Where does the preconception come from? How ancient is the notion of foreigner? Who is the “different”? From where it comes from the need to to dig a moral-racial-social boundary with the other people? The essay by Stella offers a vast range of points of reflection:, to answer exhaustively to these and many other questions. A careful historical-journalistic analysis, with an essential style, able to reach the heart of the problem, without frills.

Of course, the main case study is Italy. A country with a lot of incoherences, almost impossible to understand. For centuries it has been a country of emigrants forced by hungry and poverty to seek their chance of a better life all around the world, yet forgetful when someone else knocked to its door looking for help against war and fame. Or at least this is the impression that is given by some political parties, that based their search for consensus on hate and stigmatization of the other people, the so called “different”.

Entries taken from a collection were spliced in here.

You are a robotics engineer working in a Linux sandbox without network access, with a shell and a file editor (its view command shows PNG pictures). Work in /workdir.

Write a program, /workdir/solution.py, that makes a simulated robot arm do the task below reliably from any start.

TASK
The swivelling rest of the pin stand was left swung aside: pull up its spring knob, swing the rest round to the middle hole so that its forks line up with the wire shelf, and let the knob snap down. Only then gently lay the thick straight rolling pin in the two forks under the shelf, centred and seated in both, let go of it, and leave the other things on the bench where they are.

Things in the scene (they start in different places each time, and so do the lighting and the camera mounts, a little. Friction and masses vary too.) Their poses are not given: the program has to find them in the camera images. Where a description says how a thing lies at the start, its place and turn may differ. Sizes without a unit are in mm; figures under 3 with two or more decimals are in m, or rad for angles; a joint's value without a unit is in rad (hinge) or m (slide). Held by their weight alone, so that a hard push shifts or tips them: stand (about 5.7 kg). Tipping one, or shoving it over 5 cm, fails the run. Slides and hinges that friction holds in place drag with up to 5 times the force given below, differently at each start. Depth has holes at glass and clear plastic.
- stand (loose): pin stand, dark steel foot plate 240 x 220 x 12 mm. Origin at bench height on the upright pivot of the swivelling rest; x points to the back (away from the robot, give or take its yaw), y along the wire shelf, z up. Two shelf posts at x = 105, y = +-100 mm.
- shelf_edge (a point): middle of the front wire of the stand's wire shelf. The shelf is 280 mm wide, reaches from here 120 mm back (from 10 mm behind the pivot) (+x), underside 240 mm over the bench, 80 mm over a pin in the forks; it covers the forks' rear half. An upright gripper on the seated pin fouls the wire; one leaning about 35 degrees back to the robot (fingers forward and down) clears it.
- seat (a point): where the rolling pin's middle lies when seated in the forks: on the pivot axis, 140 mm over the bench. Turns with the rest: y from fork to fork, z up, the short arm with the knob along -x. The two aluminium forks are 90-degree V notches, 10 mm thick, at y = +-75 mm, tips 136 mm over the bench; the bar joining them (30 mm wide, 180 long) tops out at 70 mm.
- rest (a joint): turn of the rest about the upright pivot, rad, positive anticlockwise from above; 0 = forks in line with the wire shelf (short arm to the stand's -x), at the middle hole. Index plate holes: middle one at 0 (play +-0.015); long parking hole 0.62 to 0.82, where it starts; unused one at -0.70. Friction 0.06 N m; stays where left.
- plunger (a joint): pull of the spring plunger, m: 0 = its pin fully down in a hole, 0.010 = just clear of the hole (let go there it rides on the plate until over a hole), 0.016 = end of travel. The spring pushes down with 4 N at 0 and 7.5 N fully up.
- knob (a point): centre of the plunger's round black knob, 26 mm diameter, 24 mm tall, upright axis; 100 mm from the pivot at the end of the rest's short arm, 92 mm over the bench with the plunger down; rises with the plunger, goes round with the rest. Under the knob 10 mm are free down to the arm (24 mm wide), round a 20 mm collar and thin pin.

Out of place nationalisms, scattered in the cultural subsoil of almost all the countries of the world, are re-creating a negative political landscape. In the European Union we can daily see these examples. So we have anachronistic dreams of those who would like to recreate the Great Hungary against Romanian minorities, or those who would like to recreate the Great Romania against Hungarian minorities. A total contradiction in terms, that managed somehow to gain more and more consensus.

The book was published in 2009, and we read an updated edition in 2011. Two years heavy like one hundred years. Today, ten years after the first edition, it seems that geological ages were passed, due to the evolution (or regression?) of the world. Almost everything in the political-social language has been accepted against those who are thought to be “different”.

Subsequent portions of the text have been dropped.